The July 24 Budget has deservedly earned its place in our history. But what happened after its presentation was equally momentous. Normally, Finance Ministry officials have a detailed press briefing after a Budget is presented. But on July 25, the FM himself made an unscheduled appearance at the customary post-Budget press conference to ensure that the message of his Budget did not get distorted by less-than-enthusiastic officials. He painstakingly defended his proposals to increase fertilizer, petrol and LPG prices and in the context of today’s headlines, it is worthwhile to recall that he also spoke on the anti-black money scheme introduced in his Budget.
Bouquets and brickbats
The Budget met with its predictable quota of bouquets and brickbats. But what unnerved the PM and the FM was the revolt in the Congress party itself. This forced Rao to convene meetings of the Congress Parliamentary Party (CPP) comprising all party MPs. These meetings took place on August 1, 2, 3, 27, 28 and 29. It would not be an exaggeration to say that barring Jawaharlal Nehru’s time, the CPP had not been as active or interactive as it was in August 1991. In all these sessions, the PM kept quiet and allowed the MPs to attack Dr. Singh who ended up having only two colleagues speak up for his Budget — the veteran Nathuram Mirdha who was convinced by Dr. Singh’s honesty and integrity, and Mani Shankar Aiyar who believed that Dr. Singh was taking forward Rajiv Gandhi’s thinking.

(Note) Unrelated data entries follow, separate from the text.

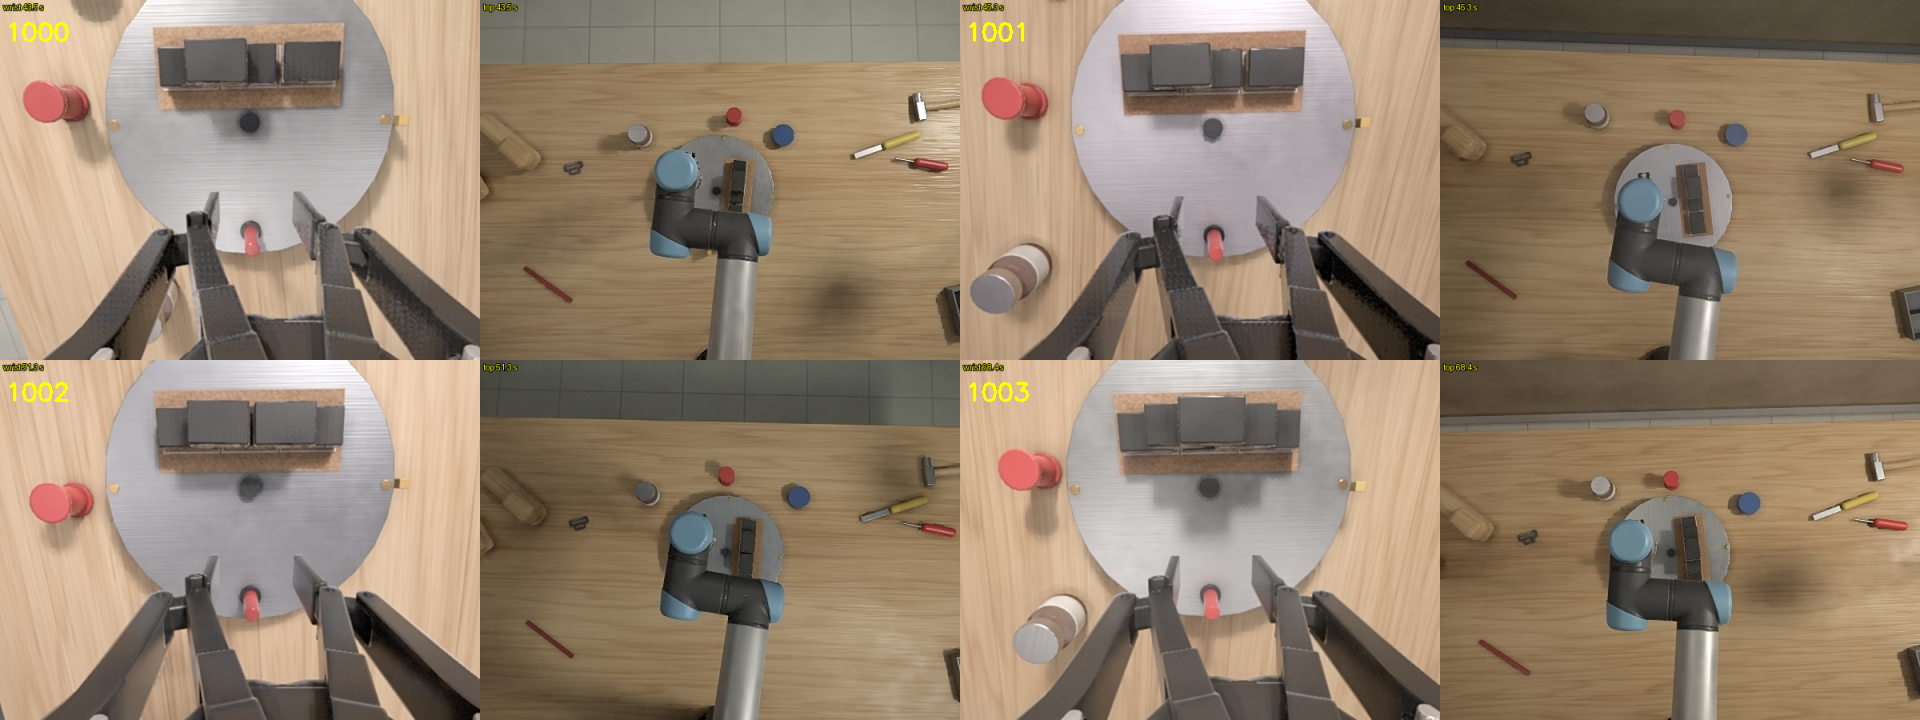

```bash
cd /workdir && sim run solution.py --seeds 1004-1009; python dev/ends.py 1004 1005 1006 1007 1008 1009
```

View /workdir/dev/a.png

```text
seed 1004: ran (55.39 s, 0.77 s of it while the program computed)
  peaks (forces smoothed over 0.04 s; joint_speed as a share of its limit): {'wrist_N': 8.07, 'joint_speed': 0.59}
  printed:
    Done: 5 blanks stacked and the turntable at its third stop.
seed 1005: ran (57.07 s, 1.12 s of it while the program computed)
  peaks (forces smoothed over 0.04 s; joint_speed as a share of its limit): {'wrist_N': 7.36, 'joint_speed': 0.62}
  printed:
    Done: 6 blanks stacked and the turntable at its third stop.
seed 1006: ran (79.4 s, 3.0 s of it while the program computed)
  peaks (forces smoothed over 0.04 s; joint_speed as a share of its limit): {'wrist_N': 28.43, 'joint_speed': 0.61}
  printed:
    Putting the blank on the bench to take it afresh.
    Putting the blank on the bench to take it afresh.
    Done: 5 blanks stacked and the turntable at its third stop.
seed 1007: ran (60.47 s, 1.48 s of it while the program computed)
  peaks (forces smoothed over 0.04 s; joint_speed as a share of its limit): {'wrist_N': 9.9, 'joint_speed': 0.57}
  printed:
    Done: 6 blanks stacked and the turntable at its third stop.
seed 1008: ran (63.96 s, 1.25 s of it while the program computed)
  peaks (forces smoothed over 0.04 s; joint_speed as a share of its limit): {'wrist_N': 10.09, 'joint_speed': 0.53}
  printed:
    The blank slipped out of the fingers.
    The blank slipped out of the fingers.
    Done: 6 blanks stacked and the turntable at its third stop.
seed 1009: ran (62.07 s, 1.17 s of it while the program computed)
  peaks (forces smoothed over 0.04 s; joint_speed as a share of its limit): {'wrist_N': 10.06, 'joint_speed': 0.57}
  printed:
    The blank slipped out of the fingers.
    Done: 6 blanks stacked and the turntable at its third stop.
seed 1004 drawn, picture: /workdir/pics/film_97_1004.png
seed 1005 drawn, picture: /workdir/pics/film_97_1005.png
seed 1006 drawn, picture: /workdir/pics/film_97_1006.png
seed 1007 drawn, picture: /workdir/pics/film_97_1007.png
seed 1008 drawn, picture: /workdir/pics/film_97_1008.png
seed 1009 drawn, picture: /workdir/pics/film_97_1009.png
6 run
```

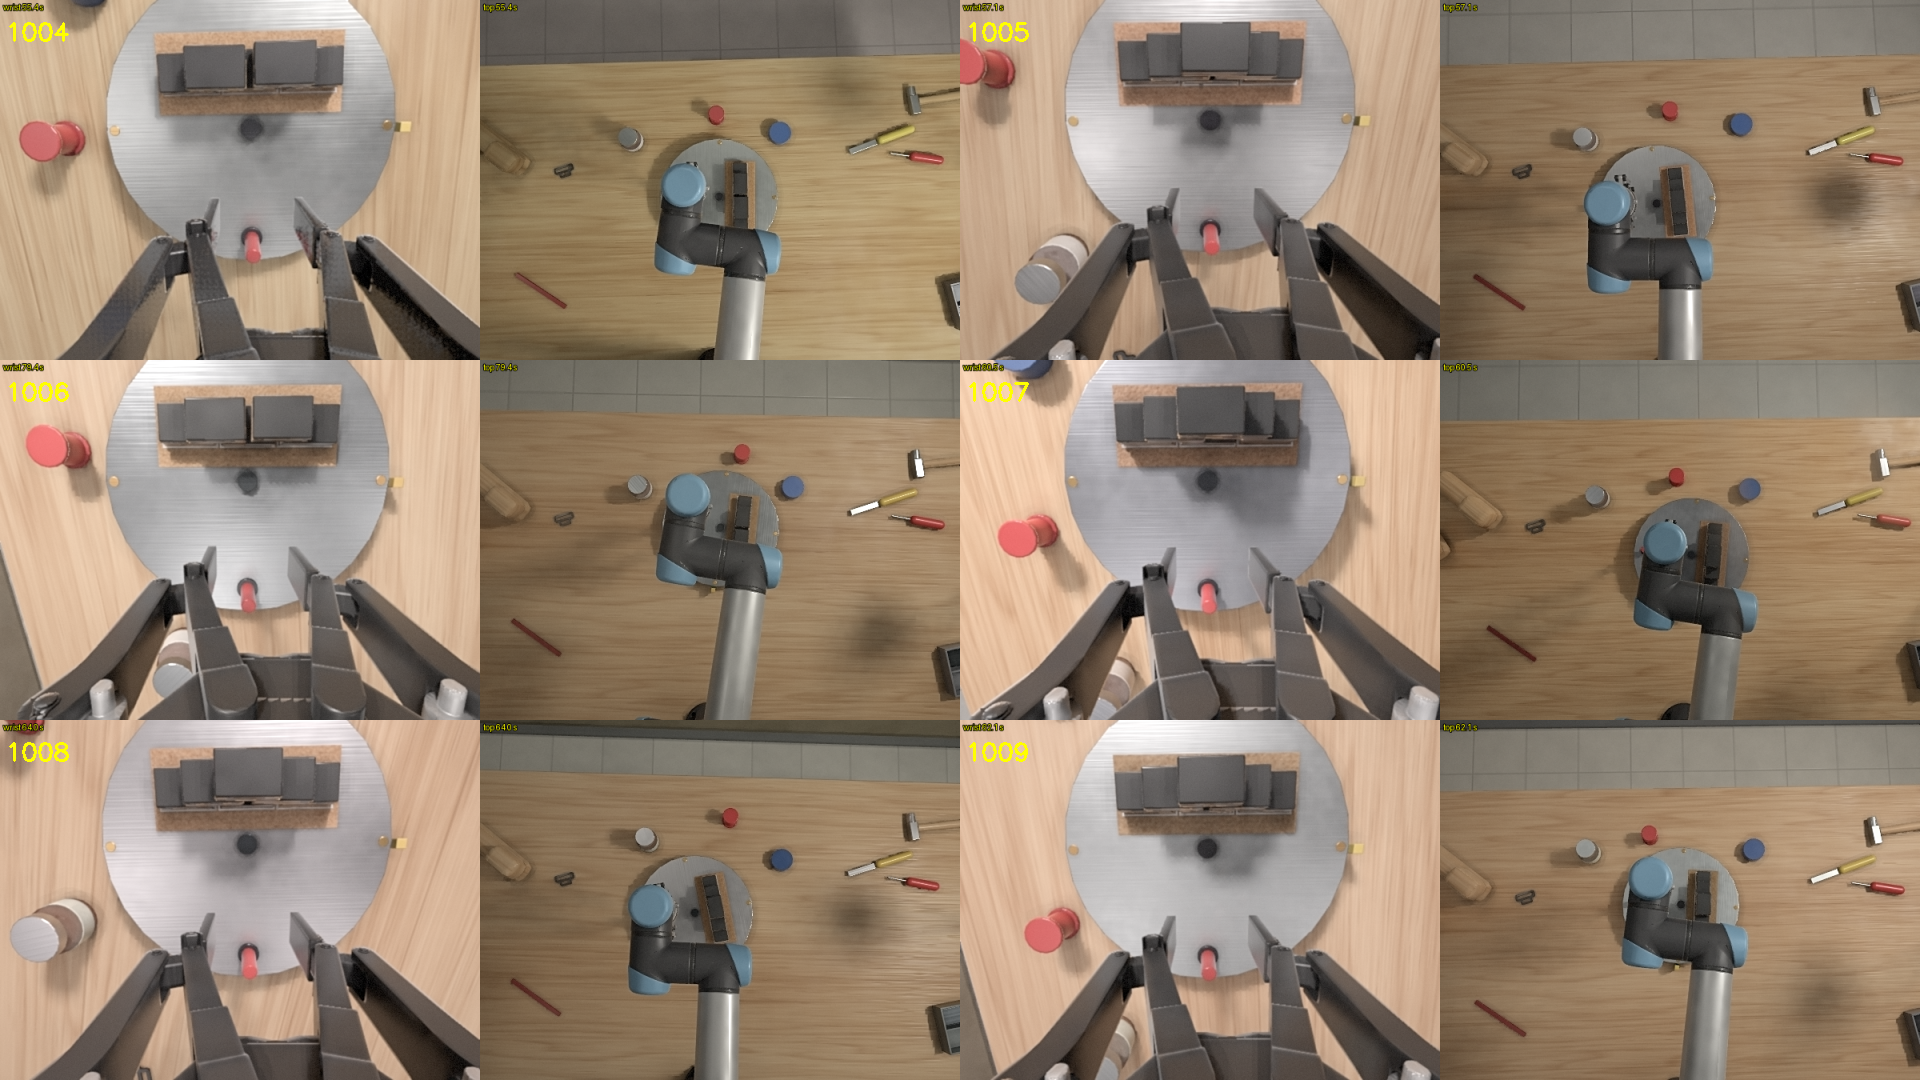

June 21 to July 24, 1991 witnessed an intellectual revolution, but it was an evolutionary one — both the crisis and the response were some years in the making. To borrow an analogy from the great historian of ideas, Isaiah Berlin, if Dr. Singh was the hedgehog who knew only one big thing and that is economic reforms, Rao was the crafty and cunning fox who knew many things. It was this unusual jugalbandi that rescued India at its darkest moment when India could well have mirrored Greece in 2015. There are many lessons to be drawn from what the duo did and more importantly how they did it, lessons that have great contemporary relevance as well.
Jairam Ramesh, MP, is the author of To the Brink and Back: India’s 1991 Story where the events of 1991 when he was the PM’s aide are recounted in detail.